Parkinson mencatat bahwa bulan lalu pengunjuk rasa dengan bendera Nazi berbaris melalui Springfielddidukung oleh retorika anti-imigran daring.
“Kami punya perguruan tinggi di kota ini, dan di sanalah saya kuliah, dan saya penasaran apakah orang-orang masih mau menyekolahkan anak-anak mereka di perguruan tinggi ini,” katanya.
Di grup Facebook, penduduk setempat kerap mengungkapkan kekhawatiran tentang bagaimana reputasi kota yang rusak telah mengusir banyak orang, yang berdampak negatif pada bisnis lokal.
Parkinson mengatakan bahwa apa yang ditawarkan kota itu kini dibayangi oleh perubahannya menjadi sebuah meme.
“Ada banyak hal baik tentang Springfield,” katanya. “Saya tetap memilih tinggal di sini meskipun ada kekurangannya.”
Salah satu hal yang baik, tambahnya, adalah pekerjaan yang dilakukan oleh beberapa penduduk untuk mendukung warga Haiti yang tinggal di sana.
Penulis Marjory Wentworth, yang membantu menjalankan proyek budaya dengan warga Haiti di Springfield, adalah salah satu relawan tersebut.
Wentworth menyatakan kekhawatirannya bahwa komunitas Haiti setempat “dimanfaatkan” dan “disetankan” oleh pihak luar, seperti Trump dan pasangannya, Senator JD Vance, demi keuntungan politik mereka sendiri.
Komunitas Haiti di Springfield, bertentangan dengan keinginan mereka, menjadi korbannya.
“Mereka berusaha bekerja keras dan melakukan yang terbaik bagi keluarga mereka seperti orang lain,” kata Wentworth kepada BI. “Jadi ini semua sungguh tragis.”
Untuk Marco LapaixBahasa Indonesia: seorang imigran Haiti yang telah tinggal di Springfield selama lima tahun terakhir, janji “kehidupan yang lebih baik” di Ohio datang dengan tantangan yang signifikan.
Ia mengatakan dia menghadapi perlakuan tidak baik dari orang asing, dan merasa bahwa identitas Haiti-nya telah menyebabkan diskriminasi, termasuk penolakan sewa komersial untuk membuka restoran.
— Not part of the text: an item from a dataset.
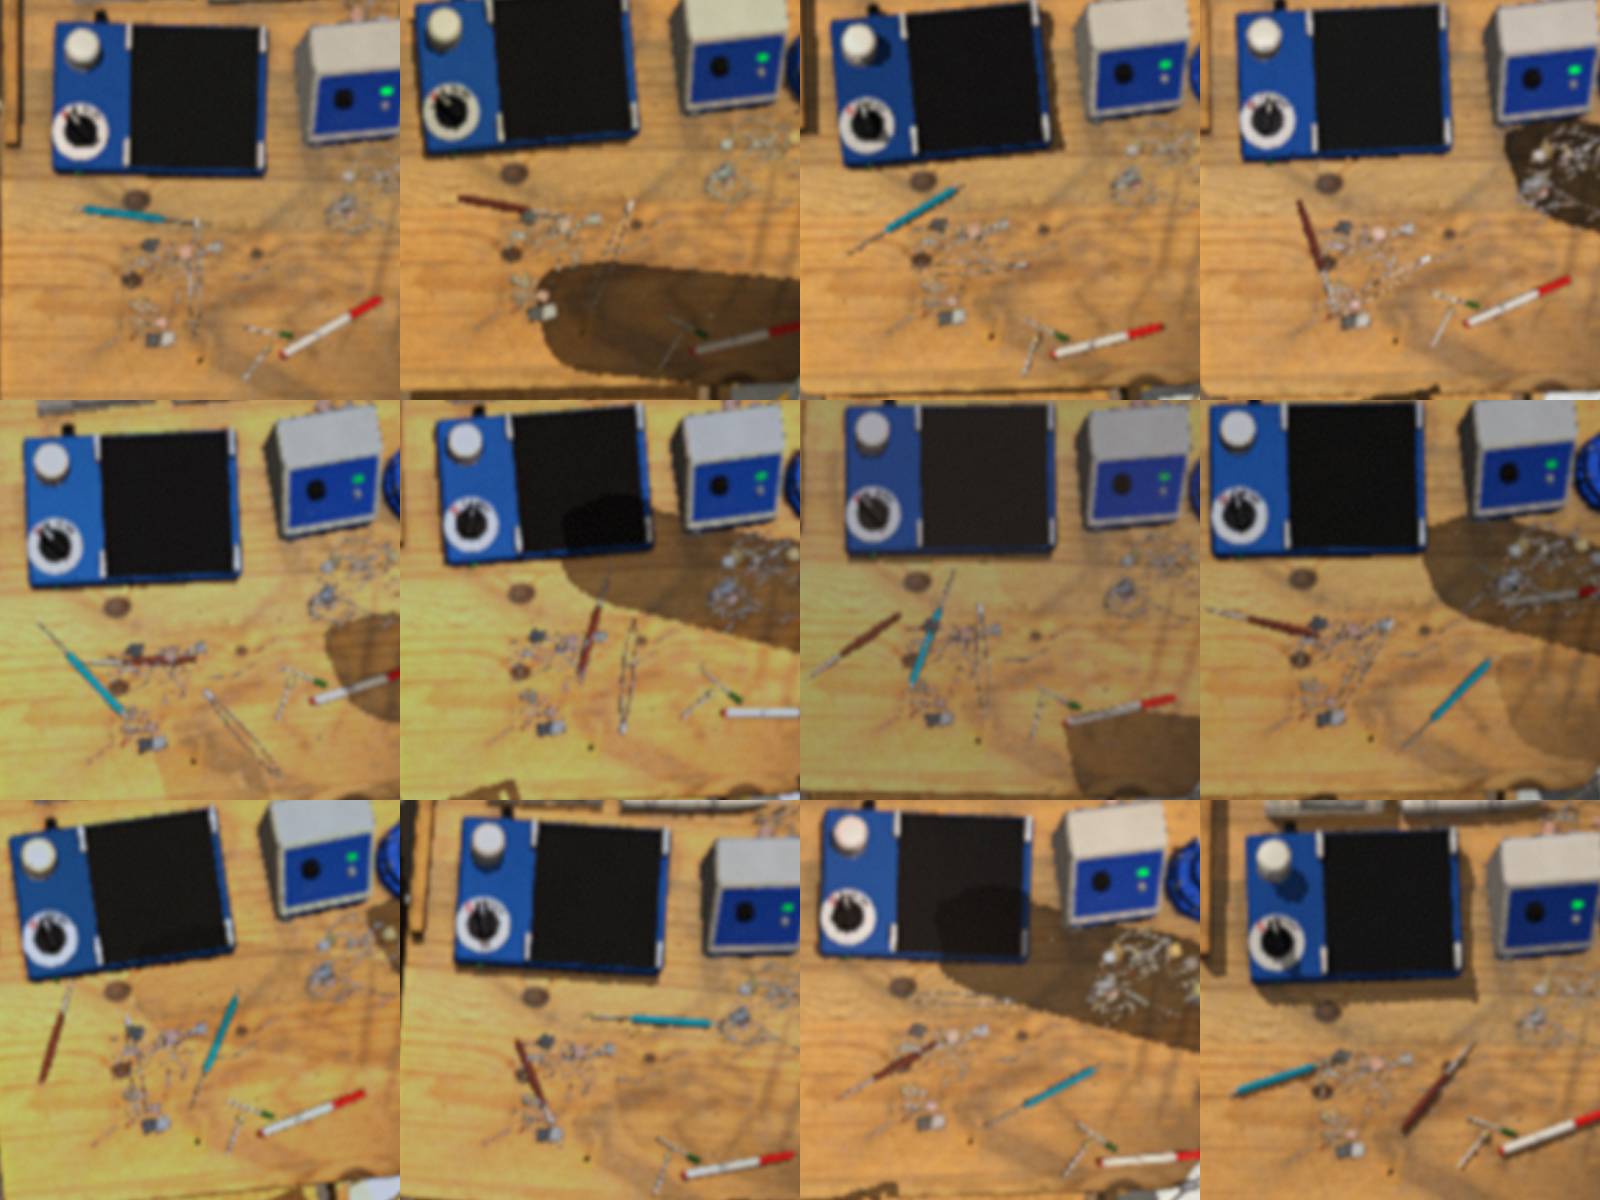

Lapaix mengatakan bahwa yang ia inginkan hanyalah menjadi warga negara yang taat hukum yang dapat mencari nafkah dan ditoleransi di kota yang sekarang ia sebut sebagai rumahnya.
Akan tetapi, retorika nasional akhir-akhir ini hanya membuat upaya itu semakin sulit.
“Saya marah, saya takut, tetapi saya tahu kita harus berjuang agar diterima,” katanya.